To download files above this threshold, rclone requests a tempLink
which downloads the file through a temporary URL directly from the
underlying S3 storage.
--acd-upload-wait-per-gb=TIME
Sometimes Amazon Drive gives an error when a file has been fully uploaded but the file appears anyway after a little while. This happens sometimes for files over 1GB in size and nearly every time for files bigger than 10GB. This parameter controls the time rclone waits for the file to appear.
The default value for this parameter is 3 minutes per GB, so by default it will wait 3 minutes for every GB uploaded to see if the file appears.
You can disable this feature by setting it to 0. This may cause conflict errors as rclone retries the failed upload but the file will most likely appear correctly eventually.
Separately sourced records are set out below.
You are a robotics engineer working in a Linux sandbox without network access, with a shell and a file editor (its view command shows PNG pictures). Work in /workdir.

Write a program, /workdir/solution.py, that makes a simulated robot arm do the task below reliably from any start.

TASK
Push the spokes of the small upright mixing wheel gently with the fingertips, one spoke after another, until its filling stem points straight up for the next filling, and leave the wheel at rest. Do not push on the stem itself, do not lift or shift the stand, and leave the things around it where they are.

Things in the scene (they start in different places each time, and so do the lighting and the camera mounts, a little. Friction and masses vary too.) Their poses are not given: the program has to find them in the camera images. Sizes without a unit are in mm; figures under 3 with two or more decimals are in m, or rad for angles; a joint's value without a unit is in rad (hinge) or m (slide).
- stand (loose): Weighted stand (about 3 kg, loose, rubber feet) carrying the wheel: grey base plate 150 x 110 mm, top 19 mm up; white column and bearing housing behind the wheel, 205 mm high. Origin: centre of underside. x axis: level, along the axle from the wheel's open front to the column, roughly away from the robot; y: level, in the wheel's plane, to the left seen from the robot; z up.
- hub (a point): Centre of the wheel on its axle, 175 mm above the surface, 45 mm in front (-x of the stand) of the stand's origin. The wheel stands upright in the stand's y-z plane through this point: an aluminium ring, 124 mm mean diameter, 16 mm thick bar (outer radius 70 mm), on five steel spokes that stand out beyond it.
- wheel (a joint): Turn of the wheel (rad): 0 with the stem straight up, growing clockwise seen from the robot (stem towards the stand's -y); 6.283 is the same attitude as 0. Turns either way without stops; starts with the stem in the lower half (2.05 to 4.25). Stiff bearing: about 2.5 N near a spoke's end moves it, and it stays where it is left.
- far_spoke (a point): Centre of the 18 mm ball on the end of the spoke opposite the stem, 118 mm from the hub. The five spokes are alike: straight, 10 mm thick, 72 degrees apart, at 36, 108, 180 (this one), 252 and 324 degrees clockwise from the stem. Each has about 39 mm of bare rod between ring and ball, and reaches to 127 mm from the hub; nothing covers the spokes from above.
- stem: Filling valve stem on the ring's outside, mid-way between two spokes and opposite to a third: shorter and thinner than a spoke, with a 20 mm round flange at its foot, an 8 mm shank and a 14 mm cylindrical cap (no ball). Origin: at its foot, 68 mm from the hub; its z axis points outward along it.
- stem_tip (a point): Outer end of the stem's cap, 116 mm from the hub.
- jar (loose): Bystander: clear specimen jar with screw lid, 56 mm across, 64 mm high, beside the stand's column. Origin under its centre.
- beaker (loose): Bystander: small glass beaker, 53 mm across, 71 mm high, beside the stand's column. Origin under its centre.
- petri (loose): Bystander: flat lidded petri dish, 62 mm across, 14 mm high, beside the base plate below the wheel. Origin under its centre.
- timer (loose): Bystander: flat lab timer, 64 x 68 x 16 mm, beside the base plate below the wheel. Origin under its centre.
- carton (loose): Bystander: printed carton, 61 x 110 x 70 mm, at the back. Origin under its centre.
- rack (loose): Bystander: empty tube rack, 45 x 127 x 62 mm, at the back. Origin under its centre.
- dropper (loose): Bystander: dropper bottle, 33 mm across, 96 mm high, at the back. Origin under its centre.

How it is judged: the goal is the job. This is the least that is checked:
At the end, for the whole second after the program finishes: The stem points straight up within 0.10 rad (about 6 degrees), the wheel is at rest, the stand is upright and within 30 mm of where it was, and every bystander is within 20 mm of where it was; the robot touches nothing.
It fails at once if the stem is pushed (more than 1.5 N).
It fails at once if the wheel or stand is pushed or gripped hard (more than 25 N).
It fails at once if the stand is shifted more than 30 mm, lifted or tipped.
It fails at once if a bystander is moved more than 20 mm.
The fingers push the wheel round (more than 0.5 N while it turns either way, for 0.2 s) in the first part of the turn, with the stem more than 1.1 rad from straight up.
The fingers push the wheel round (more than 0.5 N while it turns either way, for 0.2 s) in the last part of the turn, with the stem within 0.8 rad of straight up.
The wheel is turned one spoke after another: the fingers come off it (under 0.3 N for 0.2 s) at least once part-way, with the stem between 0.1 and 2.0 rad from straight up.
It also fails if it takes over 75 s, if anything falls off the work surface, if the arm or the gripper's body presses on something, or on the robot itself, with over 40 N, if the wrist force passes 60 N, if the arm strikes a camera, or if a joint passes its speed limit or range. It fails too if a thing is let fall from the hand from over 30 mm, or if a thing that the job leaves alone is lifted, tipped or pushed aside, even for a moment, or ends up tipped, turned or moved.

These values were determined empirically by observing lots of uploads of big files for a range of file sizes.
Upload with the -v
flag to see more info about what rclone is doing
in this situation.
Limitations
Note that Amazon Drive is case insensitive so you can't have a file called "Hello.doc" and one called "hello.doc".
Amazon Drive has rate limiting so you may notice errors in the
sync (429 errors). rclone will automatically retry the sync up to 3
times by default (see --retries
flag) which should hopefully work
around this problem.
Amazon Drive has an internal limit of file sizes that can be uploaded to the service. This limit is not officially published, but all files larger than this will fail.
At the time of writing (Jan 2016) is in the area of 50GB per file. This means that larger files are likely to fail.
Unfortunatly there is no way for rclone to see that this failure is
because of file size, so it will retry the operation, as any other
failure. To avoid this problem, use --max-size 50000M
option to limit
the maximum size of uploaded files. Note that --max-size
does not split
files into segments, it only ignores files over this size.